1. Ingestion experiment for mysids
Five of the 20 individuals in the low-concentration group and three of the 20 individuals in the high-concentration group died during the experiment. Polyethylene beads ingested by the mysids differed significantly between treatments in both number (likelihood ratio test: χ² (1) =18.49, p < 0.001) and mass (χ² (1) = 15.61, p < 0.001). Mysids exposed to the high concentration ingested an average of 266.82 particles per individual (SD: 155.39) for a mean mass of 0.016 ng per mysid (SD: 0.016), a four-fold increase in particle number and six-fold increase in particle mass than mysids exposed to the low concentration, which ingested an average of 65.53 particles per individual (SD: 63.36) for a mean mass of 0.0026 ng per mysid (SD: 0.0028).

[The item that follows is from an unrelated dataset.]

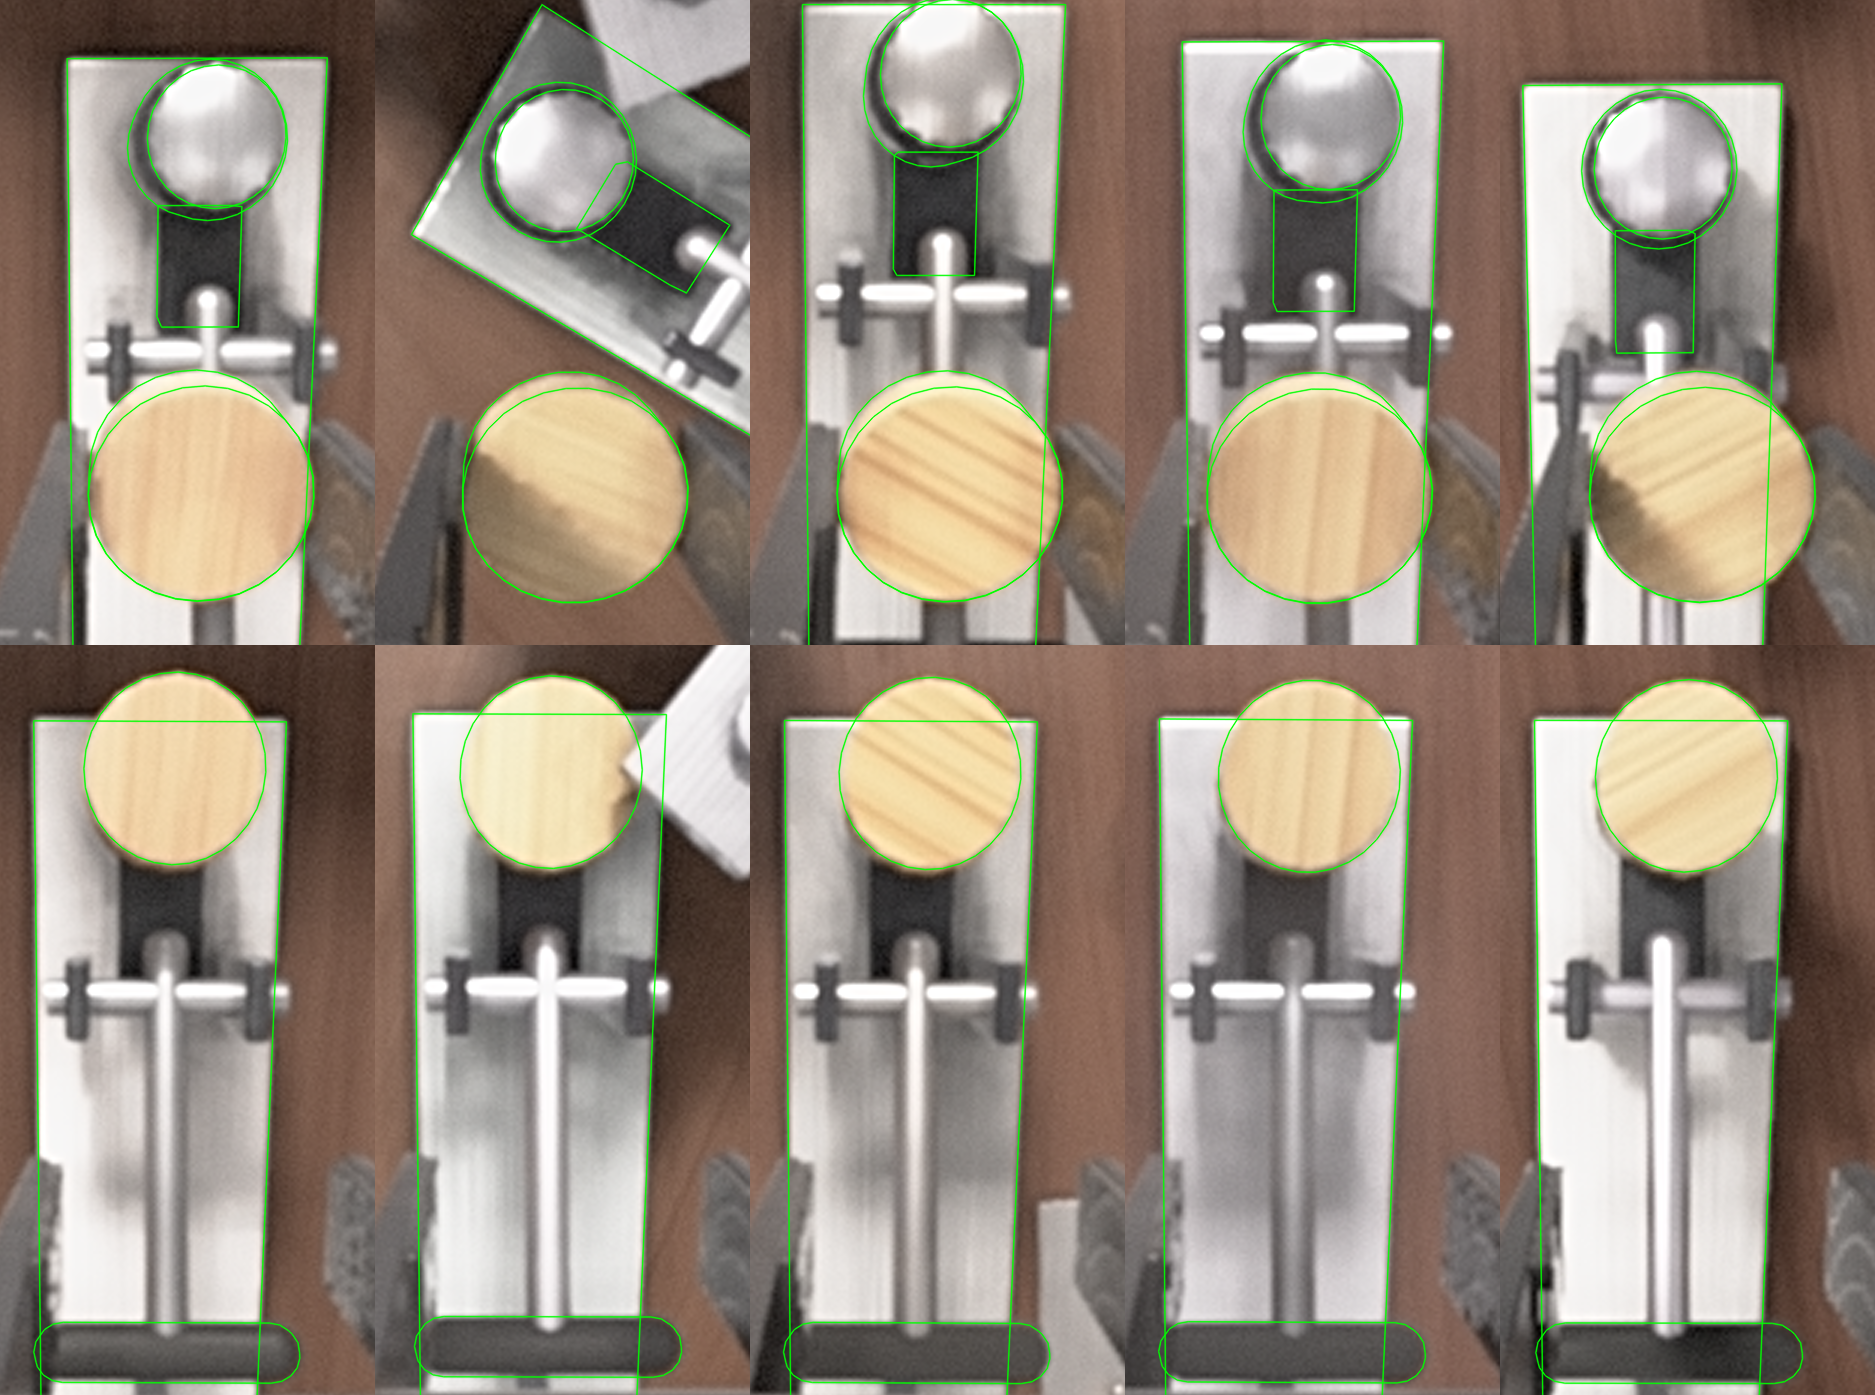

2. Trophic transfer experiment
The number and mass of polyethylene beads ingested by fish varied significantly in concentration and source (Table 1). On average, fish that ingested bead-exposed mysids ingested 8-11 times more particles (Table 1, Fig. 3a) and 3-5 greater mass than fish exposed to polyethylene beads in the water column (Fig. 3b). Fish exposed to the higher concentration of polyethylene beads ingested 2e3 times more particles and 3e6 times greater mass than those exposed to the lower concentration in both groups (fish fed bead-exposed mysids and fish in bead-containing water). There was no significant interaction between bead concentration and bead source (Table 1). Notably, the effect size of the source differed greatly between particle number (z [1, N = 15] = 0.01, p < 0.001, odds ratio: 13.62, confidence interval: 4.01, 40.15) and particle mass (t [1] = 0.13, p = 0.048, odds ratio: 4.20, confidence interval: 0.92, 15.53).